One month ago, before the commodity trading world’s attention turned to the unprecedented glut in gasoline stocks, we wrote “PADD 1 Is A Holy Mess” – Is This What Finally Drags Crude Oil Lower, in which we showed the historic excess of gasoline stocks on the US East Coast, known as the PADD 1 region. A week later, in a follow up article we explained that as a deluge of Chinese gasoline exports had flooded the world, the PADD1 glut was only getting worse, leading to a pile up of tankers in New York harbor. It got so bad, that gasoline stockpiles in PADD 1 rose to a record 72.5 million barrels in the week ended July 22.
Meanwhile, as crack spreads collapsed, concerns about both gasoline and oil demand emerged, leading to a sharp selloff in oil, and the recent bear market in WTI. After all, the key bullish narrative for the oil long case was that with a strong summer driving season, gasoline was not going to be a production bottleneck, and yet this is precisely what happened.
However, over the past week, gasoline inventories finally drew down, and as we reported yesterday, commercial gasoline stocks decline by 3.3 million barrels according to the DOE (if a far smaller 450K according to API).
The hope that gasoline demand was finally picking up (and/or supplies were declining) is what prompted the substantial short covering rally in crude over the past 2 days, from a low of just over $39 hit on Monday. But it the much needed decline in stocks really an indication of rebalancing?

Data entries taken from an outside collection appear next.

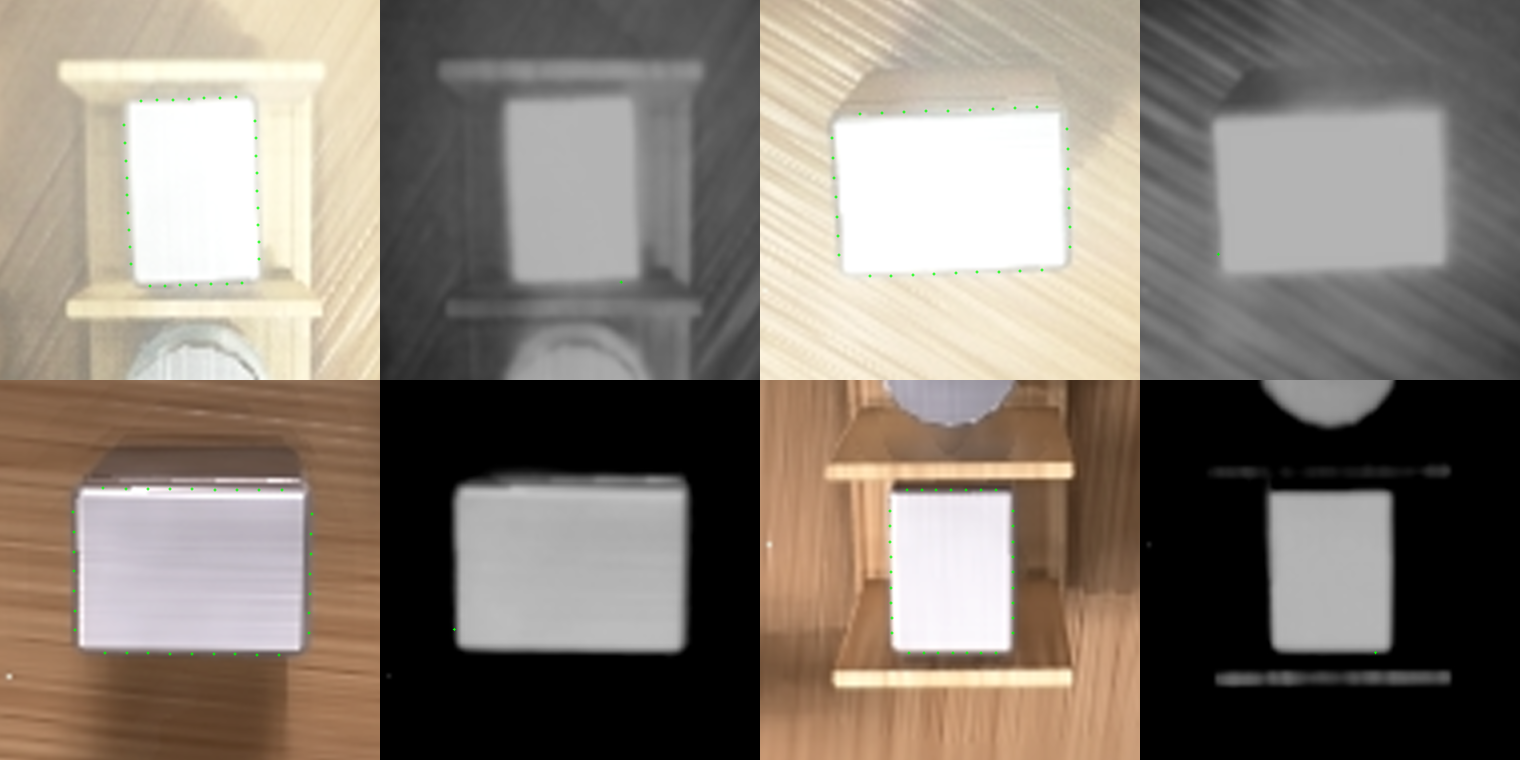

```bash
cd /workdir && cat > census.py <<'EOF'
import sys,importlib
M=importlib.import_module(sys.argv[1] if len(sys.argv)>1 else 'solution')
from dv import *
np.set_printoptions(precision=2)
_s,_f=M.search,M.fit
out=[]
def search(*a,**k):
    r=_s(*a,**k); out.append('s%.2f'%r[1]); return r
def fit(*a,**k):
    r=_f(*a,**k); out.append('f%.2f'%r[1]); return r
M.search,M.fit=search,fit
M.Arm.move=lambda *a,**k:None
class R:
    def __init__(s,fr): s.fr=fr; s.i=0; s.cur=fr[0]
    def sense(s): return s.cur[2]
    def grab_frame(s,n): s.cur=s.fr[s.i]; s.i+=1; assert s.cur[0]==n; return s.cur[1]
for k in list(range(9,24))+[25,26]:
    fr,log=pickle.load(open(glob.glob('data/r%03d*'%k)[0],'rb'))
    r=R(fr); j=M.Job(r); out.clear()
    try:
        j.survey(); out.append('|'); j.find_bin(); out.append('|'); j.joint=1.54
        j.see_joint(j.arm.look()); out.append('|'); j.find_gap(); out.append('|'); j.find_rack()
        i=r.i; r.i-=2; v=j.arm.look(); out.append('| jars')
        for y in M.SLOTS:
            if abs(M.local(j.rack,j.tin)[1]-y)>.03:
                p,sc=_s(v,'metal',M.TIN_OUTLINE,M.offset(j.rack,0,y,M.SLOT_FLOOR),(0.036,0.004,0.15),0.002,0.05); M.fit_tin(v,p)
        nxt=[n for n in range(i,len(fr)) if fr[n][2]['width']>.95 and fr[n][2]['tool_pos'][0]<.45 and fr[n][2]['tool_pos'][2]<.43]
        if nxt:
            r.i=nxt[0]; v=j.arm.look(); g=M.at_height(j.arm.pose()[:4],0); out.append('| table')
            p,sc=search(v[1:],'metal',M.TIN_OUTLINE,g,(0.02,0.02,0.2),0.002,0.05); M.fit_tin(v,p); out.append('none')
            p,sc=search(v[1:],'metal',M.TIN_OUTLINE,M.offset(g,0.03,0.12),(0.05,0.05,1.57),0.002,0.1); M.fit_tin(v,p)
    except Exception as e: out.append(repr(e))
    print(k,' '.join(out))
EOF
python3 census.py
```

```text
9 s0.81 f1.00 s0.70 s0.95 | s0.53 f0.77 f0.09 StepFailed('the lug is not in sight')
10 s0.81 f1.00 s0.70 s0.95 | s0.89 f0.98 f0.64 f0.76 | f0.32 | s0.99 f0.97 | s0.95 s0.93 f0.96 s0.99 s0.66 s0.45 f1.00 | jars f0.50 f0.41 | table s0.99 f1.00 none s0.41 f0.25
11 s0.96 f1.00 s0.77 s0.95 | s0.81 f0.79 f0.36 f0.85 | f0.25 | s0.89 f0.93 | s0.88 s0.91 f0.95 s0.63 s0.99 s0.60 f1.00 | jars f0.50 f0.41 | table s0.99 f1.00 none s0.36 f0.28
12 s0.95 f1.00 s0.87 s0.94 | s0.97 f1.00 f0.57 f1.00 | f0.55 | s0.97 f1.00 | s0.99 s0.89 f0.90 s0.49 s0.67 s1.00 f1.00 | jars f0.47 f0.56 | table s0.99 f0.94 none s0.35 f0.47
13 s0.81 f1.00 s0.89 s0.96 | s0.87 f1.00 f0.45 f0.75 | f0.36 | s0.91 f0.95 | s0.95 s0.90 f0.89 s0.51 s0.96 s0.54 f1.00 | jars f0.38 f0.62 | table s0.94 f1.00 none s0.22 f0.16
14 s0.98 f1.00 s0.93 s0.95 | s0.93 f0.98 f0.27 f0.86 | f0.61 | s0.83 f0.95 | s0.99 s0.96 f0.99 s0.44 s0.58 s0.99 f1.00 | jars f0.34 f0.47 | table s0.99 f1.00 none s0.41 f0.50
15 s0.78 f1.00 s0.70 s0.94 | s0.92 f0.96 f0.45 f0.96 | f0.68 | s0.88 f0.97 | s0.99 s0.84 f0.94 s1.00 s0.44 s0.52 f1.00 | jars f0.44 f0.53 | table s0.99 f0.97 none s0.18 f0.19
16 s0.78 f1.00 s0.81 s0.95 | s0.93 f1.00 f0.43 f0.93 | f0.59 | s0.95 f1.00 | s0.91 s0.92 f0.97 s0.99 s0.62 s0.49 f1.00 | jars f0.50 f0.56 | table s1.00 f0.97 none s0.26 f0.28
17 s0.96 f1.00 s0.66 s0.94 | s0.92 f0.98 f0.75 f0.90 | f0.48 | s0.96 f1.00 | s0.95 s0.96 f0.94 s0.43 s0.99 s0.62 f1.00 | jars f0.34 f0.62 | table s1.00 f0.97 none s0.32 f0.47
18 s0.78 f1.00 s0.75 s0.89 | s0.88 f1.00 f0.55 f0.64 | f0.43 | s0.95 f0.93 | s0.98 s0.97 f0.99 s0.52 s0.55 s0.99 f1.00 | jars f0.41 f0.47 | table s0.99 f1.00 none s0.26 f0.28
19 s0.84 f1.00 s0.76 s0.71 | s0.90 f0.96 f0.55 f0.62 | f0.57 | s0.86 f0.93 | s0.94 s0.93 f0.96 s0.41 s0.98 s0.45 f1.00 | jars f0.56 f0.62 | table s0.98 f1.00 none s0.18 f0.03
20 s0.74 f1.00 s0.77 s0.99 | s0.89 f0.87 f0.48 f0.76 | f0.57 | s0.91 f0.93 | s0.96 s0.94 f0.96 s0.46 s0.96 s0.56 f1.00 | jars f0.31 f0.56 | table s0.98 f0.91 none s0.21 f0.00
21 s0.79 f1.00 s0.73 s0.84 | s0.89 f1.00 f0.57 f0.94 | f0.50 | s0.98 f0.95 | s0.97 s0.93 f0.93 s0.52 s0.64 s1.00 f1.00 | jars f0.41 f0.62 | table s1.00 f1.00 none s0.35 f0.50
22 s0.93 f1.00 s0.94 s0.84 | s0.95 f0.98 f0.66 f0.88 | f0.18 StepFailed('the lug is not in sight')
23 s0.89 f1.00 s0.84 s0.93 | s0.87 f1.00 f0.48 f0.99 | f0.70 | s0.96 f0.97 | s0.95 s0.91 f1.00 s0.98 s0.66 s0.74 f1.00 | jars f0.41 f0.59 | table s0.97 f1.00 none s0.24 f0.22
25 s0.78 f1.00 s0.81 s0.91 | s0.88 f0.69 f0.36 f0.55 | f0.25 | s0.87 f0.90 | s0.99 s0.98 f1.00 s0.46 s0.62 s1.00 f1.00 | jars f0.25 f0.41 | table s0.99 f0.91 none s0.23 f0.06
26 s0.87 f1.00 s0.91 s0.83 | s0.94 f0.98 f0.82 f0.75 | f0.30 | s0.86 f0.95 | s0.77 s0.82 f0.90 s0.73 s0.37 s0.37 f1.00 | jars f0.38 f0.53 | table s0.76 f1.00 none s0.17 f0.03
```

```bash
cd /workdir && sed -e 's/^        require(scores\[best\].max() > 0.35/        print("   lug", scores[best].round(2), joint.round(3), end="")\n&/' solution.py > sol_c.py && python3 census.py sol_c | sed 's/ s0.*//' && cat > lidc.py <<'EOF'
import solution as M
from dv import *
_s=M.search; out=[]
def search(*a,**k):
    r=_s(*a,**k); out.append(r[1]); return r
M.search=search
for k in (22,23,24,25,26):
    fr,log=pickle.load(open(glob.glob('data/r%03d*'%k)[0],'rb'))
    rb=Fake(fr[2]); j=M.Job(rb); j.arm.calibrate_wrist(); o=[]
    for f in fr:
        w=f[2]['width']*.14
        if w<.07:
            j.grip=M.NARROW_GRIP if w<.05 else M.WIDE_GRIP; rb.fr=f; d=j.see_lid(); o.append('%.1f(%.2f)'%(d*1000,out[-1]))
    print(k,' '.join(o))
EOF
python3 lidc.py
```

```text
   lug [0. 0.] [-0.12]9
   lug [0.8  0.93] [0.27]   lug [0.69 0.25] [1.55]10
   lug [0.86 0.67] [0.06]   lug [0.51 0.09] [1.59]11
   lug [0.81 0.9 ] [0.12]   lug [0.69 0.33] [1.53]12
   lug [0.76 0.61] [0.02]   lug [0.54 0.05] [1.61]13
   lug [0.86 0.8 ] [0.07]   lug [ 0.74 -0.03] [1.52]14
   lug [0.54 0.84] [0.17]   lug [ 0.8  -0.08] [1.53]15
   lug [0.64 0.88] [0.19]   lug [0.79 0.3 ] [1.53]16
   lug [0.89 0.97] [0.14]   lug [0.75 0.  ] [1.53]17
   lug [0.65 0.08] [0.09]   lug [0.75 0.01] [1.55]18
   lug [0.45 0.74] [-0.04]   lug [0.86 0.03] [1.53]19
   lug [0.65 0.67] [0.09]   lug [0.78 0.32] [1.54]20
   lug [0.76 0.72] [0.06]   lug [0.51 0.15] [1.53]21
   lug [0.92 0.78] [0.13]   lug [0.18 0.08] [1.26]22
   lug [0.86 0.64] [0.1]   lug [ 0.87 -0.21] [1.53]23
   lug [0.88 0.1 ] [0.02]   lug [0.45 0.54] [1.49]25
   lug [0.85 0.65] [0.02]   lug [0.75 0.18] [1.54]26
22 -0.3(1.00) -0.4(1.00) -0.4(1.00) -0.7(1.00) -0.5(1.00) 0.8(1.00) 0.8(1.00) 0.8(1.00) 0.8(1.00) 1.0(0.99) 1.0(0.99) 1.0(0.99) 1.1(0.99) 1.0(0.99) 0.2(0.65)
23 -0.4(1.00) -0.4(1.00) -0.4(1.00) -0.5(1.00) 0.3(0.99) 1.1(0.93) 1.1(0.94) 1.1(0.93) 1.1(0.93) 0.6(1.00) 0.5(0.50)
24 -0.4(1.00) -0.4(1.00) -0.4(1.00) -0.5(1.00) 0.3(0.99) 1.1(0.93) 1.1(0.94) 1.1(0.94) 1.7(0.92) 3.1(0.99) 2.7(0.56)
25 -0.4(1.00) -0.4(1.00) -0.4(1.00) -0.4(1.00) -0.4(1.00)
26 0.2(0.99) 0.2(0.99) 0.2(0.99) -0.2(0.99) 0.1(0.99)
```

To be sure, on one hand, some refiners have indeed curbed or even shut down production. As Bloomberg reports, “facing the region’s worst-ever glut of gasoline, suppliers are beginning to turn off the taps in response to low margins. Profits are gradually starting to rebound, though they remain at a five-year seasonal low.”
In the biggest reduction to date, Delta Air Lines Inc.’s Trainer, Pennsylvania, refinery was said Tuesday to cut total production by about 23 percent, or 43,000 barrels a day. Trainer plans to focus on making jet fuel rather than gasoline while margins of the motor fuel are weak, according to a person familiar with the refinery’s operations who couldn’t be named since the matter is private.
PBF Energy, which has more than 340,000 barrels a day of refining capacity on the East Coast, is also “taking steps” to reduce production into the third quarter, Chief Executive Officer Tom Nimbley said Friday on the company’s second-quarter earnings call. “The bottom line is we know we’ve got too much product, and that’s having pressure points on the margins.”
Philadelphia Energy Solutions Inc. also reduced output by 10 percent in early July at its two-refinery Philadelphia complex which supplies the New York Harbor market, according to a person familiar with operations who declined to be named.
The market’s reaction has been prompt, and the WTI crack spread quickly rebounded from what was a near record low for this time of the year.
Then there is the “other” issue we discussed a few weeks ago, namely the early shift from summer to winter blend, as refiners give up on the summer 2016 driving season in hopes next year’s will be stronger. Here is Bloomberg catching up on this:
A complicating factor in reducing supplies is that refiners make different grades of gasoline for use in the summer and winter because of environmental regulations. Summer-grade fuel typically must be used up before the market begins transitioning to winter-grade gasoline in mid-September. But it may now be possible to profit from buying summer-grade gasoline and storing it until April because prices are so depressed by the record-high stockpiles along the East Coast, Philip Verleger, president of the economic-consulting company PKVerleger LLC, said in a note Monday.
But as it turns out, the biggest reason why there was a very “bullish” – for oil – gasoline draw is also the simplest: the excess gasoline was simply moved from one, massively overstocked place, to another.
Remember that pile up of tankers in NY harbor we wrote about a month ago? Well, they’re gone. But not because there is demand for their product – they simply found a different place where to store their excess inventory. From Bloomberg:
Gasoline has also shifted south amid cargo diversions and deviations. A 330,000-barrel tanker usually on the Houston-to-Jacksonville, Florida, run last month moved two products cargoes to Florida from New York Harbor, according to vessel tracking data compiled by Bloomberg. Since June, at least eight foreign import cargoes originally booked to supply
New York were sent instead to the U.S. Gulf Coast and Mexican West Coast.
And just like that, the DOE gets to report a gasoline draw, even though neither supply, nor demand has changed, but was merely a cargo that disappeared from the books as it moved from point A to point B.
Sadly, the problem remains as there is no excess demand for gasoline at either Point A or Point B. Which means that the bullish catalyst that sent oil surging this week on a modest decline in gasoline, will promptly reverse itself as the tanker glut returns, at either of America’s numerous ports.
As PKVerleger summarized, “The situation is extraordinary,” and indeed it is, as industry players resort to every last trick in the book to feign incremental demand for either gasoline or oil, when none exists.